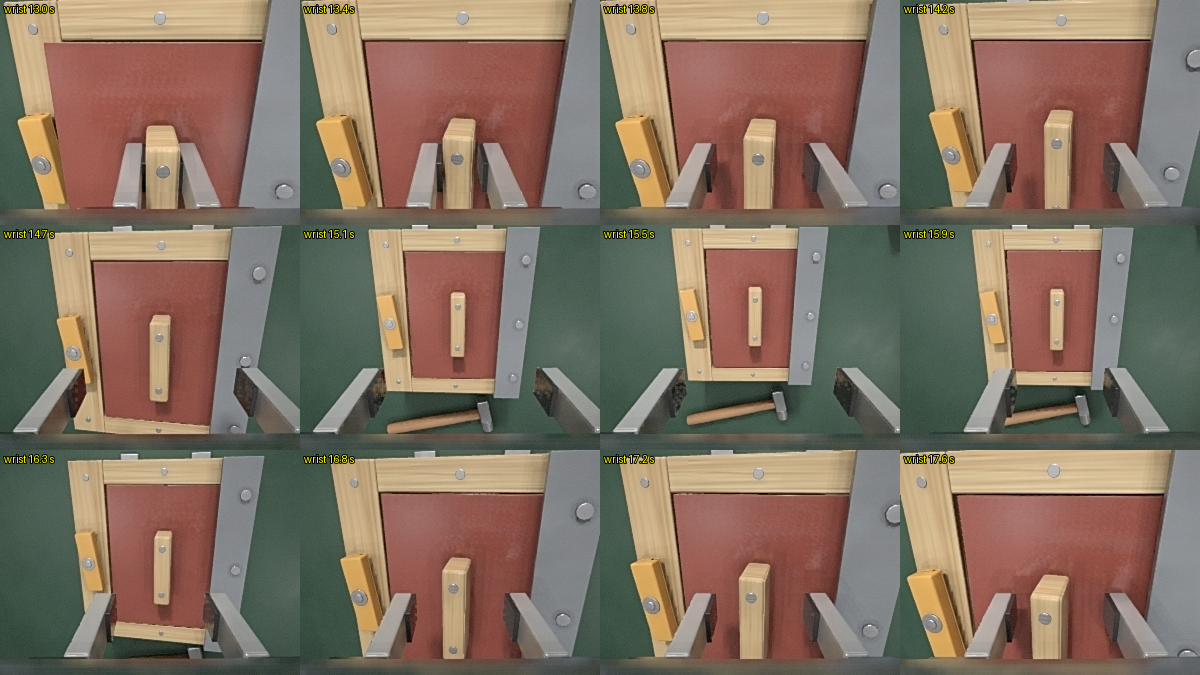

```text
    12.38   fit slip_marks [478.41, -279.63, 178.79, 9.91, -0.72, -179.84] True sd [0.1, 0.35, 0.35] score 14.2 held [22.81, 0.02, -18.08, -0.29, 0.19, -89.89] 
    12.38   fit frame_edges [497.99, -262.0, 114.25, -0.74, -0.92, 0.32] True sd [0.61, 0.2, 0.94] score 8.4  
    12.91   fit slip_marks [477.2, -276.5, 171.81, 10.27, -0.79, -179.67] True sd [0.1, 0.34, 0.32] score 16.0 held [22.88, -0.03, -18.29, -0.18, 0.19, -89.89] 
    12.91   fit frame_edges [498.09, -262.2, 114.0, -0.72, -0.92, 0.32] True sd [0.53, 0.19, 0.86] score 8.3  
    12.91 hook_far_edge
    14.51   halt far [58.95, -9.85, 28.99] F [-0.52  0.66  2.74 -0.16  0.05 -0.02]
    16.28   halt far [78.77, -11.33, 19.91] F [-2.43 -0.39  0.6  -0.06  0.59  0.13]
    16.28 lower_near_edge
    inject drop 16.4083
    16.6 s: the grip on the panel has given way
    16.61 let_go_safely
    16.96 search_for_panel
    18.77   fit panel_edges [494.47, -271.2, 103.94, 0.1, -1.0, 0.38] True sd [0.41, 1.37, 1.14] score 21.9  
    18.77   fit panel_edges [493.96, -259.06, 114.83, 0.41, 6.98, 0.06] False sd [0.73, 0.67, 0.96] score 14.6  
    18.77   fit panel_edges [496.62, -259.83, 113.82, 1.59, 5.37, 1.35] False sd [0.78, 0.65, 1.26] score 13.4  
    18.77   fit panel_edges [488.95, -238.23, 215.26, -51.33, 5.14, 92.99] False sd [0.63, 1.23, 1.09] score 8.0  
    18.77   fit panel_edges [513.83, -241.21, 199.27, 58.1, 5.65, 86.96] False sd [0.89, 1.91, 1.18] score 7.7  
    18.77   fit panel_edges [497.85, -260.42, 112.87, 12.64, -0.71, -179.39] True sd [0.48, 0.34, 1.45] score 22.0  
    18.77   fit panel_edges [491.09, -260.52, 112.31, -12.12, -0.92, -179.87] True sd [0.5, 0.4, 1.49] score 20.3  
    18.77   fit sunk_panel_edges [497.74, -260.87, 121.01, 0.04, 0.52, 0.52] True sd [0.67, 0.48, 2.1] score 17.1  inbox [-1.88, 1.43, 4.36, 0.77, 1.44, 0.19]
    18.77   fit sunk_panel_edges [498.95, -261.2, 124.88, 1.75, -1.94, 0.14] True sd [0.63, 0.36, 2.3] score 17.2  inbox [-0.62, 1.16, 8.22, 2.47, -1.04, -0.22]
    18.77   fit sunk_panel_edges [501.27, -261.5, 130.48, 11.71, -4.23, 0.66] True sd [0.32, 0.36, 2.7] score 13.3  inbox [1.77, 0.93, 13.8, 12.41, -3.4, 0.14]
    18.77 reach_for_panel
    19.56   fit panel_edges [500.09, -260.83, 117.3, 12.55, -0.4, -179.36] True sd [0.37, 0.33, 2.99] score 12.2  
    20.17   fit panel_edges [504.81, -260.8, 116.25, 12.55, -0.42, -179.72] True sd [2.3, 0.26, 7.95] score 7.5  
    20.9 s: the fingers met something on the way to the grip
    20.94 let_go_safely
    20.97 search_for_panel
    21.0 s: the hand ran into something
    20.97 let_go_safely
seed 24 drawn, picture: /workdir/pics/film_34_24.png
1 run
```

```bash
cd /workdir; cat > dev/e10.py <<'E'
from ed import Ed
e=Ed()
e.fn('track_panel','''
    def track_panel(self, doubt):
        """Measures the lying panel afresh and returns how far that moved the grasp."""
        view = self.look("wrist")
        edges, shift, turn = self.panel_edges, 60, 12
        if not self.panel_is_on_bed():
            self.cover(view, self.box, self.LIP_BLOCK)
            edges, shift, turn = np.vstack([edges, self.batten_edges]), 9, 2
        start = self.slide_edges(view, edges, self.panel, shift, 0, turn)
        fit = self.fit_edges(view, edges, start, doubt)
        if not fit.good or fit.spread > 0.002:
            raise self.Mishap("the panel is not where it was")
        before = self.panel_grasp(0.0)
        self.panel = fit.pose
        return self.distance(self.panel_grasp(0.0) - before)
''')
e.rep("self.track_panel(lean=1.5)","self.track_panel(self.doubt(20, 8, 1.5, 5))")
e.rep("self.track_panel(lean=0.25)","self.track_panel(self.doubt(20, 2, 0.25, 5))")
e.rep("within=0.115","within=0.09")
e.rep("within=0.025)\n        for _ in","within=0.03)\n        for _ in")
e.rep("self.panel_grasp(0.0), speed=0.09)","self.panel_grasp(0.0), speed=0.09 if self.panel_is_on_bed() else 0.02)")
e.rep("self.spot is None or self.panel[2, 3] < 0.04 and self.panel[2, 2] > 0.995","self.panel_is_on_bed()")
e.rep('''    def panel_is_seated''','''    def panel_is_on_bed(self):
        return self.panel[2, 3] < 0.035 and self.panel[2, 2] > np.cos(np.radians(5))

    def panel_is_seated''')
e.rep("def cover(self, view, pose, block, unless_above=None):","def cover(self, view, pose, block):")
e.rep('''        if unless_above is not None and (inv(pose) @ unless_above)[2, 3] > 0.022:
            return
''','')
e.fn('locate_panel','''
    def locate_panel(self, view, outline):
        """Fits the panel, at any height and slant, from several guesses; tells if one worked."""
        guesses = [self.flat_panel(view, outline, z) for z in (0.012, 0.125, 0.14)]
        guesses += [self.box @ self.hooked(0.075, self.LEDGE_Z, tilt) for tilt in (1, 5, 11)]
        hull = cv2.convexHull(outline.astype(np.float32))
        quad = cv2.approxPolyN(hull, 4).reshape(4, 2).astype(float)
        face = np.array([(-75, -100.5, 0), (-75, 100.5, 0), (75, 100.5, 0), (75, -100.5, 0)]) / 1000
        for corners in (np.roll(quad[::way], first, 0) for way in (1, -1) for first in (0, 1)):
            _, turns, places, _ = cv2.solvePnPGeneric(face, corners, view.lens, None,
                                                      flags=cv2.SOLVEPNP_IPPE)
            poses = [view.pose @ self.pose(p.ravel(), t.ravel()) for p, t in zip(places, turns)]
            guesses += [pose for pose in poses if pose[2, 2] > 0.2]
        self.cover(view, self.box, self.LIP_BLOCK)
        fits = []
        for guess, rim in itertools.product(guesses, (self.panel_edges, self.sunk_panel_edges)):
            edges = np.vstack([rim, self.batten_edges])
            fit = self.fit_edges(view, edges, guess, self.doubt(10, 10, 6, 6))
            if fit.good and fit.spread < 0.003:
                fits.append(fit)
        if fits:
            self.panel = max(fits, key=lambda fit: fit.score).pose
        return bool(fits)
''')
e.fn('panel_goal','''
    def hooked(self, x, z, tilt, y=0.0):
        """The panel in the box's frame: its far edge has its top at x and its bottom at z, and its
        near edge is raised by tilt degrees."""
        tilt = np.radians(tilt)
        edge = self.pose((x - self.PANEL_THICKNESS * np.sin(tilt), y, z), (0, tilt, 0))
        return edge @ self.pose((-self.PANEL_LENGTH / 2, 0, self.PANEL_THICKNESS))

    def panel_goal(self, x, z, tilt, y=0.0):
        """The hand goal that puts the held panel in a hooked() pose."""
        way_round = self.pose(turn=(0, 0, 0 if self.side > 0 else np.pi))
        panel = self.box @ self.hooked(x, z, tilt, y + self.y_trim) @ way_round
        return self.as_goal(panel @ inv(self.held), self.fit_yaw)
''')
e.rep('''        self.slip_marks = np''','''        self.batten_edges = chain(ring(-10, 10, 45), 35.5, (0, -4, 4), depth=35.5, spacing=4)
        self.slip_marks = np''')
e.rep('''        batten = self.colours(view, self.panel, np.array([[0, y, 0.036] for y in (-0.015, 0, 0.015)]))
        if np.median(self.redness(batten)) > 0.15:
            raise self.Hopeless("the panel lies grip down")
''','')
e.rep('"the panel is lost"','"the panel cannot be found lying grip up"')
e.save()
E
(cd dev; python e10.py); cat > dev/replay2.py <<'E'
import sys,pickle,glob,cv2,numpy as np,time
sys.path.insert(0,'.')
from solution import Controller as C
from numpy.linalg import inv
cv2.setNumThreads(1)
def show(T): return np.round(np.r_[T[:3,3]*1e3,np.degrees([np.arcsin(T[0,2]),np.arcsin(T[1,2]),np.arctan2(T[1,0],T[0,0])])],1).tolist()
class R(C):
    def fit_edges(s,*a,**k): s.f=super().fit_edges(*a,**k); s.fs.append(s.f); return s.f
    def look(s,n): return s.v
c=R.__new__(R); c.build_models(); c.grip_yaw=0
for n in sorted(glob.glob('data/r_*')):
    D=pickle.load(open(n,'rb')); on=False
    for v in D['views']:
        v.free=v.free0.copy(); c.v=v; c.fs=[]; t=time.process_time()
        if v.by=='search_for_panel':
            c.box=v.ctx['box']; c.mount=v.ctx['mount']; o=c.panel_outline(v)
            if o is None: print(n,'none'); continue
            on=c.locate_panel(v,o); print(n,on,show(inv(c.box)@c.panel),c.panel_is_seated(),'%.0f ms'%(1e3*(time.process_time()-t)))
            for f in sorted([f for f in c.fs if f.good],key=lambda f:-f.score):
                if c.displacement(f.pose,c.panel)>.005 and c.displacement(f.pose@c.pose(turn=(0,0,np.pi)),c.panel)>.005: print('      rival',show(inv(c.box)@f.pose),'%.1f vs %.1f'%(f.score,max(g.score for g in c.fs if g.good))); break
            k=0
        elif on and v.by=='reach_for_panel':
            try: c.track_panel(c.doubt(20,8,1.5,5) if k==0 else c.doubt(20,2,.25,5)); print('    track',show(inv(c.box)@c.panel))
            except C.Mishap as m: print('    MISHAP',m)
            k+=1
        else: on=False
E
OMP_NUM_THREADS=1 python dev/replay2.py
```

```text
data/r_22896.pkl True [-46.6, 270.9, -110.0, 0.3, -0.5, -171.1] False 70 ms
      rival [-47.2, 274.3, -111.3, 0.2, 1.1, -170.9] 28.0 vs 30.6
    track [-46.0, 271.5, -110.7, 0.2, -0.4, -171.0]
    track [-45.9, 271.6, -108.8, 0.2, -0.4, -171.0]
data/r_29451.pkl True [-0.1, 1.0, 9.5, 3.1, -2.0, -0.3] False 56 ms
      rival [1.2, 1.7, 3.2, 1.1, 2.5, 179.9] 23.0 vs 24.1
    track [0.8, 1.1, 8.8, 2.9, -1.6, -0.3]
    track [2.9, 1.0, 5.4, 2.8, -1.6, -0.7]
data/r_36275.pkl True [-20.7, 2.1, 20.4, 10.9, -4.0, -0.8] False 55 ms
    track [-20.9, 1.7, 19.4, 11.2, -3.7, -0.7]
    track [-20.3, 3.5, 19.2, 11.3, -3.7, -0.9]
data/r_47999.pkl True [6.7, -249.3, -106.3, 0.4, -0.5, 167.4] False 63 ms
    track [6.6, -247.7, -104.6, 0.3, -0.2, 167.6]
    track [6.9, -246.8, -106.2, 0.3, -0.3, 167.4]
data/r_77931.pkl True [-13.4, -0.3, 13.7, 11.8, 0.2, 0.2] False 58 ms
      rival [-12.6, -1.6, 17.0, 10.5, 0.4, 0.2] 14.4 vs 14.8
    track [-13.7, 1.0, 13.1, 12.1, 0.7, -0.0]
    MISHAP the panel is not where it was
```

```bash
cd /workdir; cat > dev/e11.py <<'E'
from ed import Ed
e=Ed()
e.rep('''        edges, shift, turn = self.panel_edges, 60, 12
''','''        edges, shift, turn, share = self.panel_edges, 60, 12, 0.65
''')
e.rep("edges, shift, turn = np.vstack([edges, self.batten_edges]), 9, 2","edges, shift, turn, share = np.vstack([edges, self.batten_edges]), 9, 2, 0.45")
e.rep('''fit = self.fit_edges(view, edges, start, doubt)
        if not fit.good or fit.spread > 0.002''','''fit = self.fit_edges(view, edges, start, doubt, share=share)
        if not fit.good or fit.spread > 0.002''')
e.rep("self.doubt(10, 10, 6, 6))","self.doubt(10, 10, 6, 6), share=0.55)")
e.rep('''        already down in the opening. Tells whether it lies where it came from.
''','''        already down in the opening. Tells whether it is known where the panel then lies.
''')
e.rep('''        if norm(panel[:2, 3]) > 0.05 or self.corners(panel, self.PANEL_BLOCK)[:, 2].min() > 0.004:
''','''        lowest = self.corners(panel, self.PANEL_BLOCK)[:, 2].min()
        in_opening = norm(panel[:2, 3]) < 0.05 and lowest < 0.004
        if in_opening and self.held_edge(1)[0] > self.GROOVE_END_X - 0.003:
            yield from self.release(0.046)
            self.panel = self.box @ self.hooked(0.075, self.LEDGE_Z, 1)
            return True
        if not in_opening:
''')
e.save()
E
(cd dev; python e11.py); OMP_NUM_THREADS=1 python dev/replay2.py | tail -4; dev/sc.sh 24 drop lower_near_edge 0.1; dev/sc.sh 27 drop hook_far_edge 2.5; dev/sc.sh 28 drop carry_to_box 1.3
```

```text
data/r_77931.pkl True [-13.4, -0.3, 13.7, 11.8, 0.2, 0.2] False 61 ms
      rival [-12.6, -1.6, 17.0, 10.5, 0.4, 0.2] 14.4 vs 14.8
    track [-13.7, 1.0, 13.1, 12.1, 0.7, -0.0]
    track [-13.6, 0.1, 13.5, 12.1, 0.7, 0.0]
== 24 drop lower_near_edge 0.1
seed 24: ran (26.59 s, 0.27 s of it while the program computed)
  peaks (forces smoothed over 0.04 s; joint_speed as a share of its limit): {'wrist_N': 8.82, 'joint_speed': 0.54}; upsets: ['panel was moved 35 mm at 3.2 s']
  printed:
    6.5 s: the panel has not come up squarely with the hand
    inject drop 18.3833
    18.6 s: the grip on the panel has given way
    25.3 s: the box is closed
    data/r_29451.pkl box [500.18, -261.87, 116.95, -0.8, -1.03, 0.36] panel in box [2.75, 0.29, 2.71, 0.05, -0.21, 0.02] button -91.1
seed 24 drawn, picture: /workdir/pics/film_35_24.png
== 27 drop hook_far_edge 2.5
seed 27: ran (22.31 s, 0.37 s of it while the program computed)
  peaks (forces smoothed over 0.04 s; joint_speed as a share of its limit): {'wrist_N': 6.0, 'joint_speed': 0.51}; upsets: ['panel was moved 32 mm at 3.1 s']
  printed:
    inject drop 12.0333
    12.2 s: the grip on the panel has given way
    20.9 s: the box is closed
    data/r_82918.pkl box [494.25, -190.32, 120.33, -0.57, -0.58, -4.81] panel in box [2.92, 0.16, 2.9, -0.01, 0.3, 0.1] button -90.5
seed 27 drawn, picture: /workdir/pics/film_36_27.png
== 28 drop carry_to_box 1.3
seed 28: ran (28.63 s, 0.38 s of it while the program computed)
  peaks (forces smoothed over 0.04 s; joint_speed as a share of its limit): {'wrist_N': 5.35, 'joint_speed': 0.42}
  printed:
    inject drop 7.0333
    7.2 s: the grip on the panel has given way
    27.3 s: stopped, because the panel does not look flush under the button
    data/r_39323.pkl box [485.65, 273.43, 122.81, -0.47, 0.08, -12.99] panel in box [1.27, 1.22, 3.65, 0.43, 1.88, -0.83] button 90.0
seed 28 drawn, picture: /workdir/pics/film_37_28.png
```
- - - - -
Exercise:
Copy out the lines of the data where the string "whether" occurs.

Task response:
e.rep('''        already down in the opening. Tells whether it lies where it came from.
''','''        already down in the opening. Tells whether it is known where the panel then lies.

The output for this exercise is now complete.